According to this article, Quentin Tarantino is planning to make a third Kill Bill movie.

Awesome!

Zombieland


Looks like my kinda movie.

edit: make yourself into a legit zombie here.

Friday, September 18, 2009

Polish Posters

Turns out that when American movies come out in Poland, they make their very own screenprinted posters. Forget all that studio shit! Poland keeps it real.

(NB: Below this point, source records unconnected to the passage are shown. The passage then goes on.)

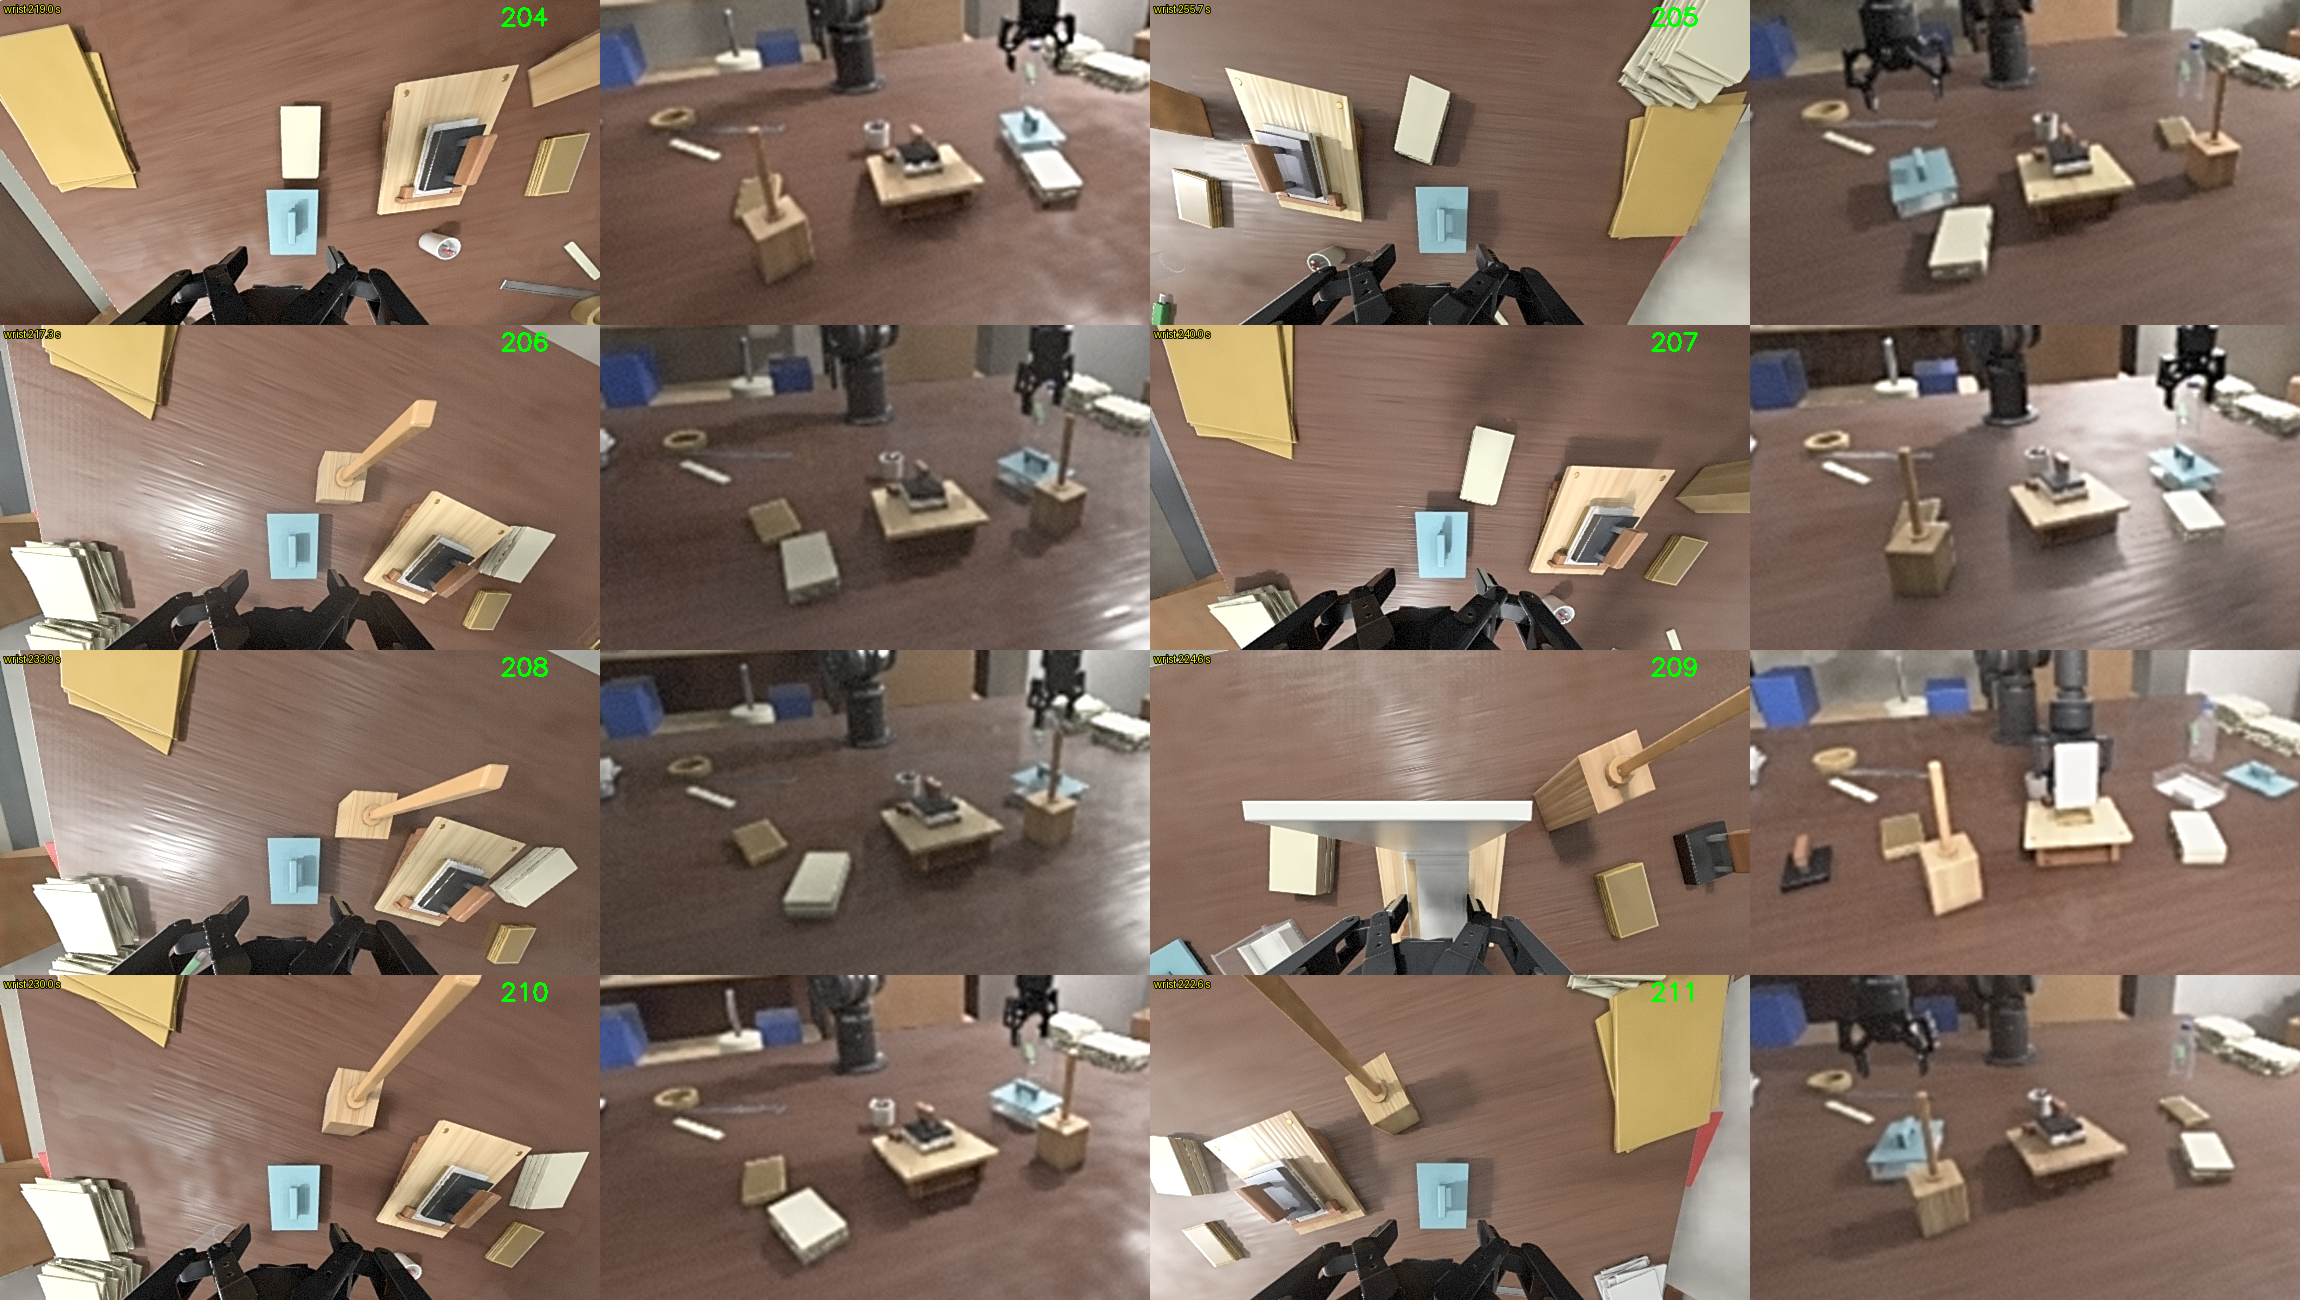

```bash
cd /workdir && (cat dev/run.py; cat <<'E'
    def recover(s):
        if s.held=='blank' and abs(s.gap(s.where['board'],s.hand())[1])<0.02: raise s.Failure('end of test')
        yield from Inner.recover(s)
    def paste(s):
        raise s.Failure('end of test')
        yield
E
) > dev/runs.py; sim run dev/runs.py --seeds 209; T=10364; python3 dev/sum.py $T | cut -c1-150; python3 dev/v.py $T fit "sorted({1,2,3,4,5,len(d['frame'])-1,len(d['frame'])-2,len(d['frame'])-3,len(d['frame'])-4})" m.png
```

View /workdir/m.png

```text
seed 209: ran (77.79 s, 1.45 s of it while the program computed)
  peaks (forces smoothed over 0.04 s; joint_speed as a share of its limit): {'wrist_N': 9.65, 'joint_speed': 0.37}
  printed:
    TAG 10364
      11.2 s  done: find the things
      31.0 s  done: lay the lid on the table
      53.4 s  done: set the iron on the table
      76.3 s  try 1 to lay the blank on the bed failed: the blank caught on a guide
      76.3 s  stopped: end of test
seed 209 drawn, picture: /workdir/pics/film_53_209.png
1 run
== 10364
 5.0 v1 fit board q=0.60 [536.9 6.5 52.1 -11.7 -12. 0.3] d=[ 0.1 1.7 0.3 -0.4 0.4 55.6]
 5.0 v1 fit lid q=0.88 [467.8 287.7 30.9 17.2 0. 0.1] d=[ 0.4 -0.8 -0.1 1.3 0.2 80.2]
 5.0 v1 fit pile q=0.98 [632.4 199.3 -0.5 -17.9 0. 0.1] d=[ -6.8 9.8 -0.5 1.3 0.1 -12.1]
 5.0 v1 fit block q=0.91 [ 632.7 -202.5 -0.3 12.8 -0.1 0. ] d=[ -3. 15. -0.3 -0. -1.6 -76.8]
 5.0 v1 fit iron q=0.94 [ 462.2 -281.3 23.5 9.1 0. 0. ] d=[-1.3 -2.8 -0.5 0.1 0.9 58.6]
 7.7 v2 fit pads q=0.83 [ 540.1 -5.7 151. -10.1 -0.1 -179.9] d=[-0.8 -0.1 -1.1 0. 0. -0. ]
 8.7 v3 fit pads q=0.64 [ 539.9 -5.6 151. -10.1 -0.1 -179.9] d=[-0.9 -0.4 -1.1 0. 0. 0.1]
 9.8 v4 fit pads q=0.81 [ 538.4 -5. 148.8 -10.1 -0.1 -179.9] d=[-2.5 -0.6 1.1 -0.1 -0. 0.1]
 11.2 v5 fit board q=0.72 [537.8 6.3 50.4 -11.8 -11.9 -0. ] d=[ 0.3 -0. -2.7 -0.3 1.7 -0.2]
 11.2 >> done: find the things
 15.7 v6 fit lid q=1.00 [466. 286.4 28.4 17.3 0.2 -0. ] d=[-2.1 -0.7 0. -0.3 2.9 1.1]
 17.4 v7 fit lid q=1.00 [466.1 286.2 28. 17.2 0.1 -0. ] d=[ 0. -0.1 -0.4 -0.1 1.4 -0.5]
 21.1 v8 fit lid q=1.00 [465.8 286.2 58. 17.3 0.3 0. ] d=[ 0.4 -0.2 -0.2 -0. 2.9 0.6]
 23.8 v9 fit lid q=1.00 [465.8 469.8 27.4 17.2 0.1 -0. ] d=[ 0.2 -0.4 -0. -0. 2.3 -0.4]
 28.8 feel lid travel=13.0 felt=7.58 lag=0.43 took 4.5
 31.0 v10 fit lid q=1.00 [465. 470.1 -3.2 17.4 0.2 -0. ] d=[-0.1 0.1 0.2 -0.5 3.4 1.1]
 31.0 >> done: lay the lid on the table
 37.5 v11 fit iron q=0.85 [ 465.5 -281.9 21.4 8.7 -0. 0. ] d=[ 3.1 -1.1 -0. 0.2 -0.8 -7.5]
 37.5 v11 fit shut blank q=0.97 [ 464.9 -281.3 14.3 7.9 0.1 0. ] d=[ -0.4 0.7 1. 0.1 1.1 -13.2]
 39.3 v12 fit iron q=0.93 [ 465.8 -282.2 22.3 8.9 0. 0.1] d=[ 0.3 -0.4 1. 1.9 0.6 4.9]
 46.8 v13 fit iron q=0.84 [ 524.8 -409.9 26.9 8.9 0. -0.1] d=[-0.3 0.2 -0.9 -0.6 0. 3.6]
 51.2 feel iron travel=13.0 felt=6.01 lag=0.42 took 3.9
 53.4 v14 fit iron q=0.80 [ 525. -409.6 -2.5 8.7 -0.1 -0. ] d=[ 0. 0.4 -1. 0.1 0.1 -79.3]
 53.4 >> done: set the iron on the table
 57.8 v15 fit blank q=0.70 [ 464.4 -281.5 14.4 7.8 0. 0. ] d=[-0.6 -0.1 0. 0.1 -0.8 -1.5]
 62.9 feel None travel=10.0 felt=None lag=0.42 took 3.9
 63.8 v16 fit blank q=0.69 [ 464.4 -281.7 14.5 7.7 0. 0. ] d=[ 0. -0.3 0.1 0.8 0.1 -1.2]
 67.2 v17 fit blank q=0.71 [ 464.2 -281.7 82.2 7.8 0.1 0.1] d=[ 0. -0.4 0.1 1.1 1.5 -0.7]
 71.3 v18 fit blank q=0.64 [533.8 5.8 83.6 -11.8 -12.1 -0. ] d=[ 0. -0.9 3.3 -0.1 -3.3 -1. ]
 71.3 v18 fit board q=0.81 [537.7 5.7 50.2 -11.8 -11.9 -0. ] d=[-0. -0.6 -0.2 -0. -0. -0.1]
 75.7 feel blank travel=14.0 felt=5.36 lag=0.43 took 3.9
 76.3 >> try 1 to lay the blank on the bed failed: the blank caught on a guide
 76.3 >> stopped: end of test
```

Buy them here. I want one!!!

Friday, September 4, 2009

megashark vs. giant octopus

...is a real movie.
wow.

oooh my god there are so many amazing things about that trailer.
one: when suddenly a giant shark and a giant octopus are unleashed on the world, the plan is "we'll get them to kill each other."
two: "it rises"
three: "I looked into its eyes" *shudder*
four: the last scene...oh you'll see.
Apparently it was going to be a 3D movie but they couldn't get the funding. Hahaha I wonder why.

Thursday, July 30, 2009

Free Willy Drinking Game

I discovered that there was a need in the world. And I decided to fill that need.
If you, like so many others, myself included, would like to get drunk while watching the 1993 masterpiece film Free Willy (starring, of course, the incomparable Michael Madsen and that chick from Point Break, another movie that's great to drink to), you should drink for any or all of the following:
-You see Willy's tongue
-You hear the sad whale whine
-The creepy Indian dude surprises someone (announced by yelling INDIAN SURPRISE!)
-A character is seen in an entirely denim outfit
-Jesse talks to Willy
-Jesse plays the harmonica
TAKE 3 DRINKS WHEN:
-Rae says "that's his chocolate" while referring to salmon (just trust me)
-You hear MJ's "Will You Be There," the movie's theme song and an epic piece of music (BONUS: the VHS version includes the music video at the beginning...a great way to start a night of drinking. Then watch it again once you're drunk for a truly bonding experience)
IF YOU WANT TO GET ABSOLUTELY BLOTTO:
Drink every time someone says "Willy." I know (from 'experience') how many times it happens, but I'm not telling. You'll have to play to find out.
You can also drink every time there is a dramatic whale jump, but this happens so many times in the first scene of the movie that you'll be dead by the second Indian surprise.

There you have it. The perfect way to spend an evening. You're welcome.